A career diplomat who retired in 1980 as undersecretary of state for political affairs because of a history of heart attacks, Habib was sent by Reagan as a special emissary to the Middle East in 1981 to try to lessen the growing tension then along the Lebanese-Israeli border.

Habib helped bring about an unofficial ceasefire between Israel and the Palestinian terrorists shelling Israel from across the Lebanese border.

In July 1982, after Israel’s incursion into Lebanon, Habib, who was of Lebanese extraction, was in Lebanon and worked successfully to get the Palestine Liberation Organization out of Beirut and eventually out of the country.

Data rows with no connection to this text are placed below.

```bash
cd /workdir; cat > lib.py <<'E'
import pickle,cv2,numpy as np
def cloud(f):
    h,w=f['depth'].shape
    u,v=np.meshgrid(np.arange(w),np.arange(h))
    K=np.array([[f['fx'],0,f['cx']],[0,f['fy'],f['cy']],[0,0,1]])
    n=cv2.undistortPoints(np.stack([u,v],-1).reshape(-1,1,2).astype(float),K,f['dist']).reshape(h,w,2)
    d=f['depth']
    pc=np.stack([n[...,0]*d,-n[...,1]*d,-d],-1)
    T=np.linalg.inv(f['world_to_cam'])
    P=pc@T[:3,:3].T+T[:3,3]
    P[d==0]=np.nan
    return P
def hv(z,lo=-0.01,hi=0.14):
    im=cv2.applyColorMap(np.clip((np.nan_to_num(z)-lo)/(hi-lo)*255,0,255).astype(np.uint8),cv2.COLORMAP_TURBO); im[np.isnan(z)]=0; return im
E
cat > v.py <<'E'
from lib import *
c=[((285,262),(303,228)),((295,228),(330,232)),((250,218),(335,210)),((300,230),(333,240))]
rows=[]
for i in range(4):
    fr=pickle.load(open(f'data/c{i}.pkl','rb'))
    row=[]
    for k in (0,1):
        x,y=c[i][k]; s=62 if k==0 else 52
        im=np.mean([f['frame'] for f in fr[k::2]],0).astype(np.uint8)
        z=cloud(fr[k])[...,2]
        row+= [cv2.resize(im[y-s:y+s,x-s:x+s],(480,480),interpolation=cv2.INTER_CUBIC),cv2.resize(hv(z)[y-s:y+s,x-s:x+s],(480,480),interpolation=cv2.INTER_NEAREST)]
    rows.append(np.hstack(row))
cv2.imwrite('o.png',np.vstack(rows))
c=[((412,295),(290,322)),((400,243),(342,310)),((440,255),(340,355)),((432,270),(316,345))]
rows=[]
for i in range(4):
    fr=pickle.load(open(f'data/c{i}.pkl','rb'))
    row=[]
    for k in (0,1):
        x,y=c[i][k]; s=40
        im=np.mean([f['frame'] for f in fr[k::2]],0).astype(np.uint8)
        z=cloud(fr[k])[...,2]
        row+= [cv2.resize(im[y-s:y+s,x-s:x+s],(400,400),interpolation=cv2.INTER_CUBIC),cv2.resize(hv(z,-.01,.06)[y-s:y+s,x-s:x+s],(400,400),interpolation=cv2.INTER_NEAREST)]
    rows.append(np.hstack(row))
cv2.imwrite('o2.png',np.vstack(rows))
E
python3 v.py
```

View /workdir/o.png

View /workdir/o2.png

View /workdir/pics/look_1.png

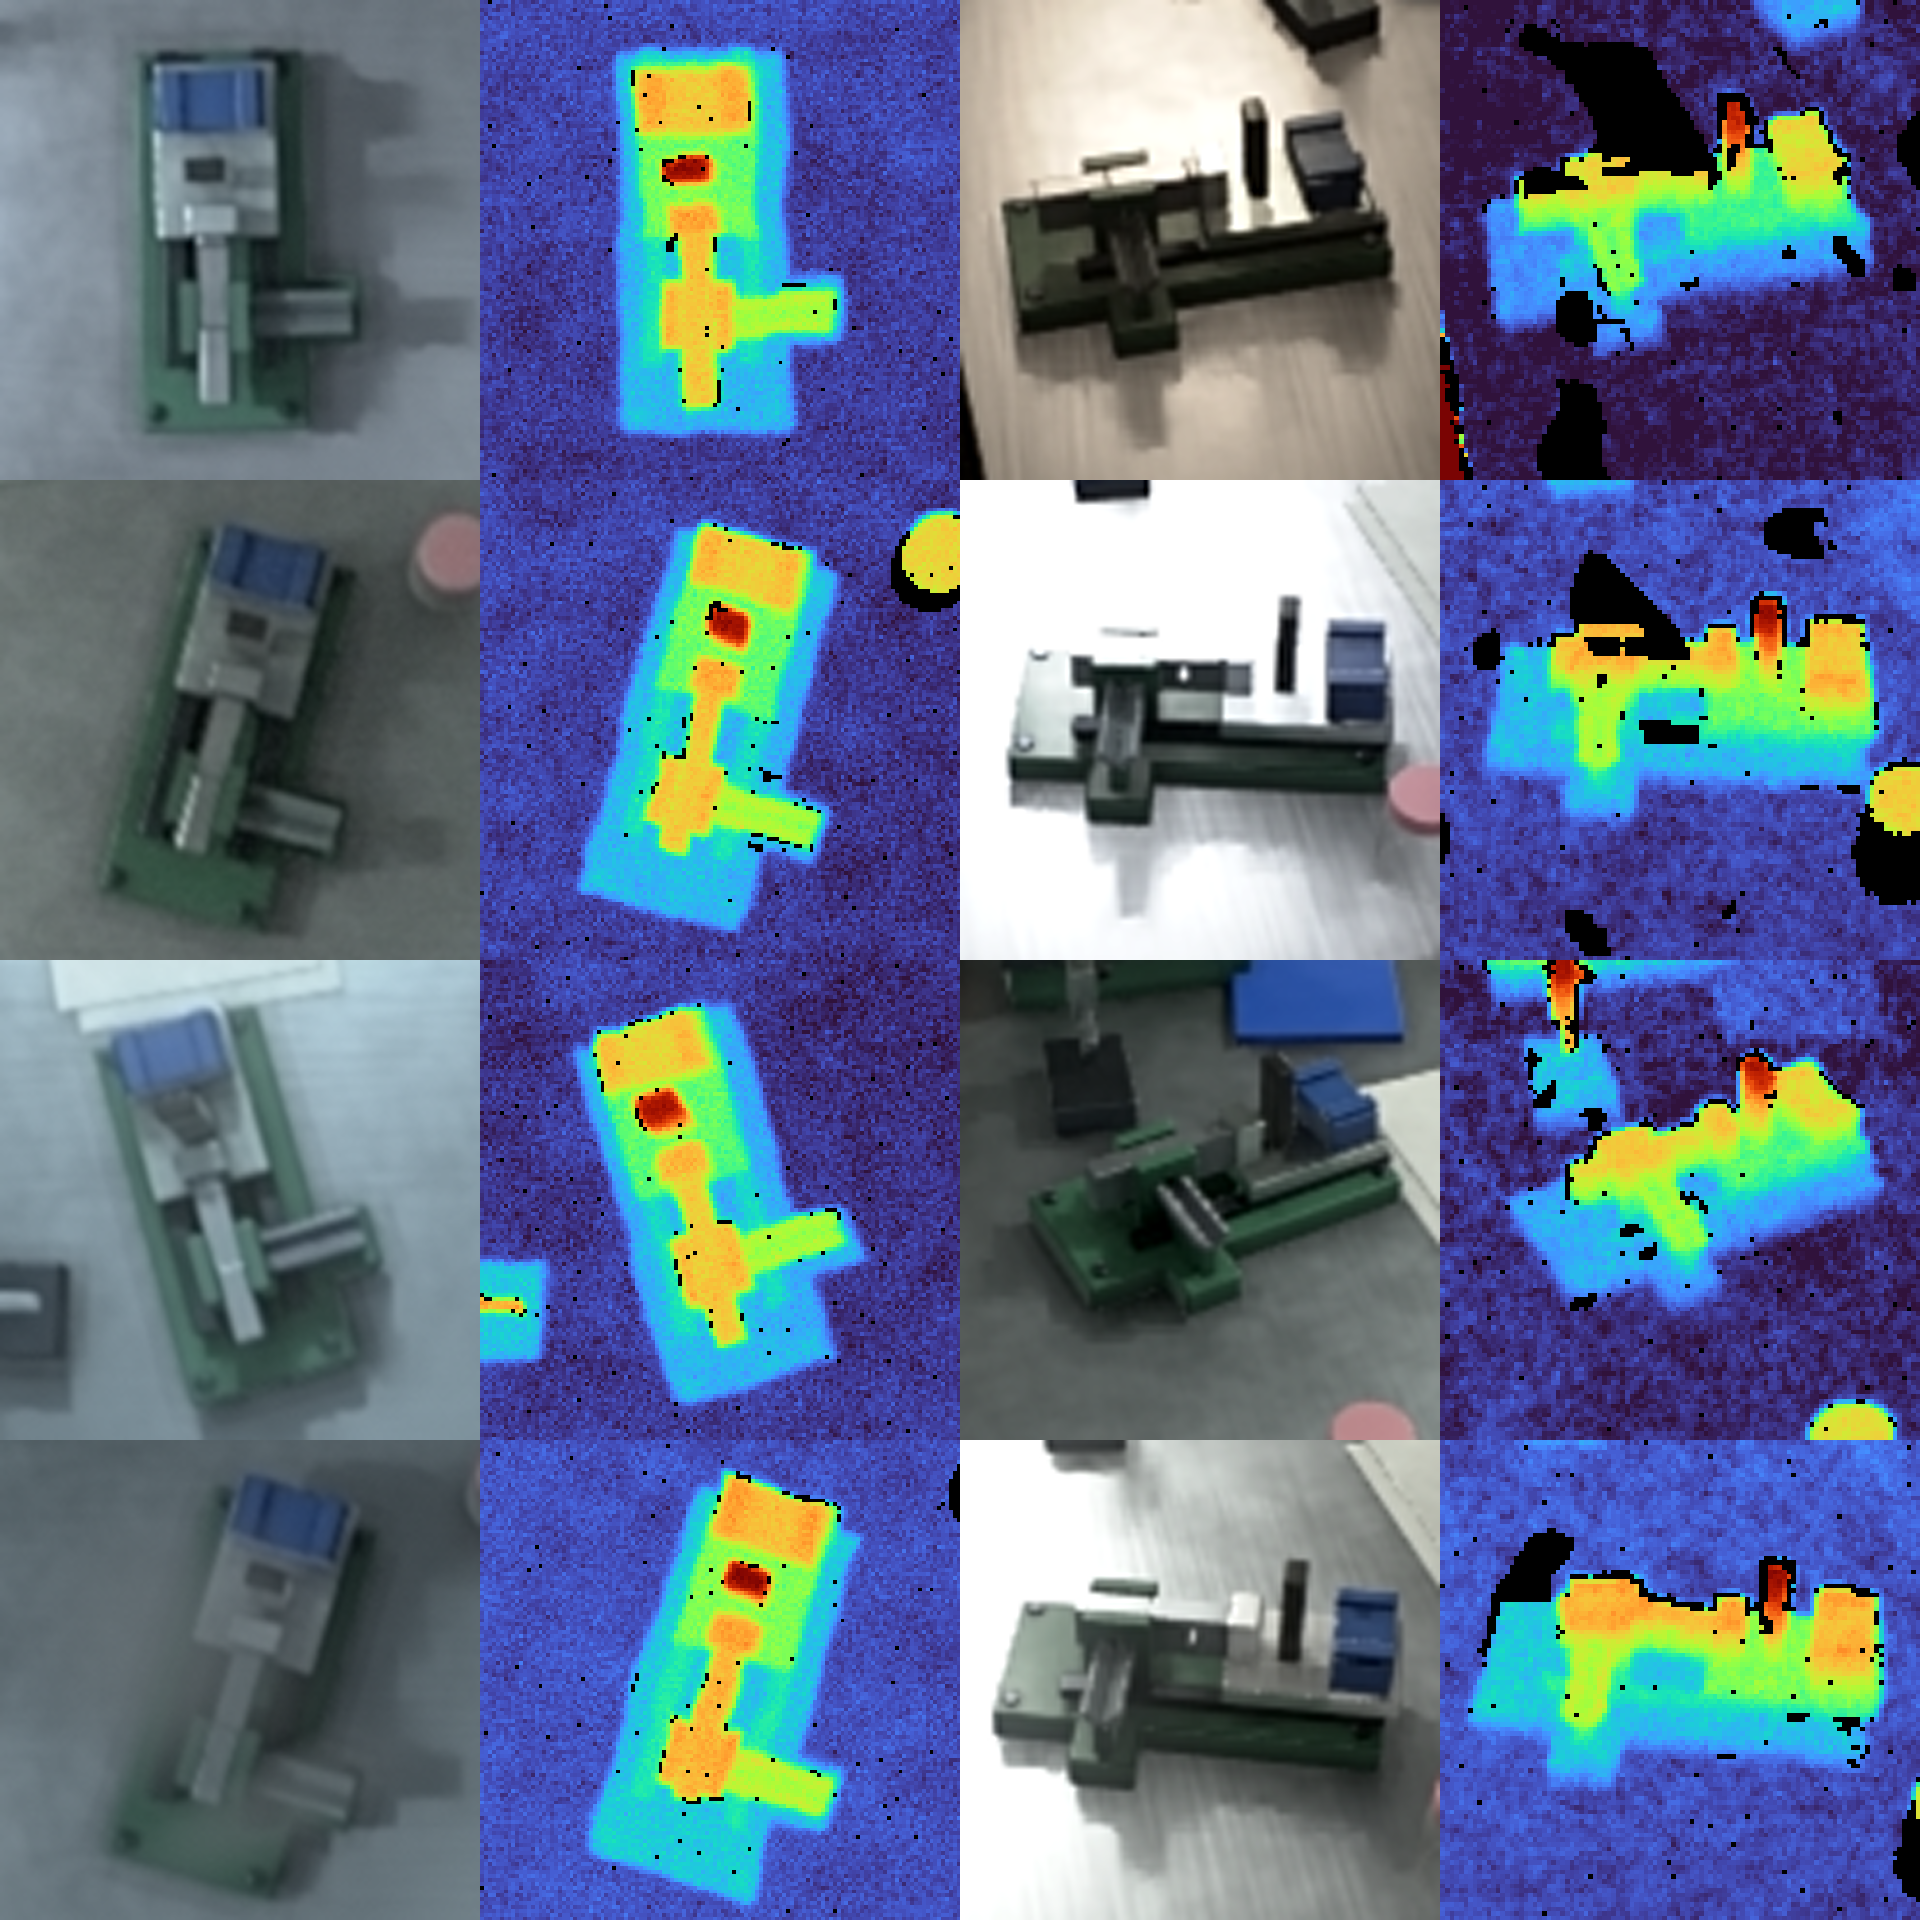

In November 1982, Reagan put Habib in charge of overall Middle East peace negotiations and of U.S. efforts to get Israeli, Syrian and Palestinian forces out of Lebanon.

Habib, who was known for his fairness and ability to maintain diplomatic confidentiality, helped shape the ill-fated peace agreement between Israel and Lebanon, which collapsed when Syria refused to go along.

In 1983, he became a senior fellow at the American Enterprise Institute in Washington.

Also that year, he was presented the Covenant of Peace Award by the Synagogue Council of America.

In 1986, President Reagan sent Habib to the Philippines following the disputed election results in the contest between President Ferdinand Marcos and Corazon Aquino.

In 1987, Habib quit his post as Reagan’s special envoy to Central America following rumors he was unhappy with the president’s failure to give him a major role in working out a regional peace settlement.

The son of a grocer, Habib was born Feb. 15, 1920 in New York and raised in a Jewish neighborhood of Brooklyn. He would later recall being a “Shabbes goy” who would turn lights on and off on the Sabbath in Jewish homes.

Despite his years as a diplomat, he never lost his Brooklyn accent.